Попасться на крючок (ЛП) - Бейли Тесса. Страница 31
Ханне было одиннадцать лет, когда она получила свою первую пару наушников.
Она всегда громко подпевала тому, что играло по спутниковому радио. Она всегда запоминала слова, точно знала, где набирается темп. Но когда у неё появились эти наушники, когда она смогла остаться наедине с музыкой, её удовольствие от неё резко возросло.

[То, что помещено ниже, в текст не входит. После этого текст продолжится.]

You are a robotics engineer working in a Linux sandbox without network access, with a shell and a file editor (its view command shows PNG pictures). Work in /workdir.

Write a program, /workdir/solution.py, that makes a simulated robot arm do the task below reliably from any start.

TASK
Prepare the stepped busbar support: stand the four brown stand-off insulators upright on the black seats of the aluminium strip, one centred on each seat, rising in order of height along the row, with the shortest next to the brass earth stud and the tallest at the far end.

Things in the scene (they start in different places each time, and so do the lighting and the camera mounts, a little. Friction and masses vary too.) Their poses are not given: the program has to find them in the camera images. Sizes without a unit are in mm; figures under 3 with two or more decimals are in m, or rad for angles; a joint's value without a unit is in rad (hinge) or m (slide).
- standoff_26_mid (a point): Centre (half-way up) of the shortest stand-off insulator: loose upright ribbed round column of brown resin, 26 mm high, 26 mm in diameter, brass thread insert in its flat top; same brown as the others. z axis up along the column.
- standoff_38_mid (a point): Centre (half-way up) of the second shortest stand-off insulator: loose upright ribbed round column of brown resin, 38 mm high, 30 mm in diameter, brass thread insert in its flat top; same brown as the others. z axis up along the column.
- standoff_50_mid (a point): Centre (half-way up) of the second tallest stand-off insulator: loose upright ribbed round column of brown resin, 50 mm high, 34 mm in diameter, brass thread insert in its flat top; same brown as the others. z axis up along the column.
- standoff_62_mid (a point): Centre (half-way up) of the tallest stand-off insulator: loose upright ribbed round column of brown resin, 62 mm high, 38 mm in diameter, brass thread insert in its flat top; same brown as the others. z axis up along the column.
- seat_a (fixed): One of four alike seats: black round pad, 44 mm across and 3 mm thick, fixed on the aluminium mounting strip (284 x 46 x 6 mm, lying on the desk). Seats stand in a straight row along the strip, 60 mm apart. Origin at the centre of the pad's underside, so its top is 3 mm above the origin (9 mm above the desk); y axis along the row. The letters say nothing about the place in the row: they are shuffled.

Поскольку это был подарок отчима, конечно же, они были на высоте. Розовые с шумоподавлением, которые были почти слишком тяжёлыми для её шеи. Поэтому она проводила часы напролёт в своей комнате, лёжа, подперев голову подушкой и слушая музыку, которую мама загрузила в её телефон. Billie Holiday переносила её в прокуренные джазовые залы прошлого. The Metallica, которую она загрузила, несмотря на отсутствие разрешения матери, вызывала у неё желание бушевать и пинать вещи. Когда она немного подросла, Pink Floyd пробудили в ней любопытство к инструментам, методике и художественным экспериментам.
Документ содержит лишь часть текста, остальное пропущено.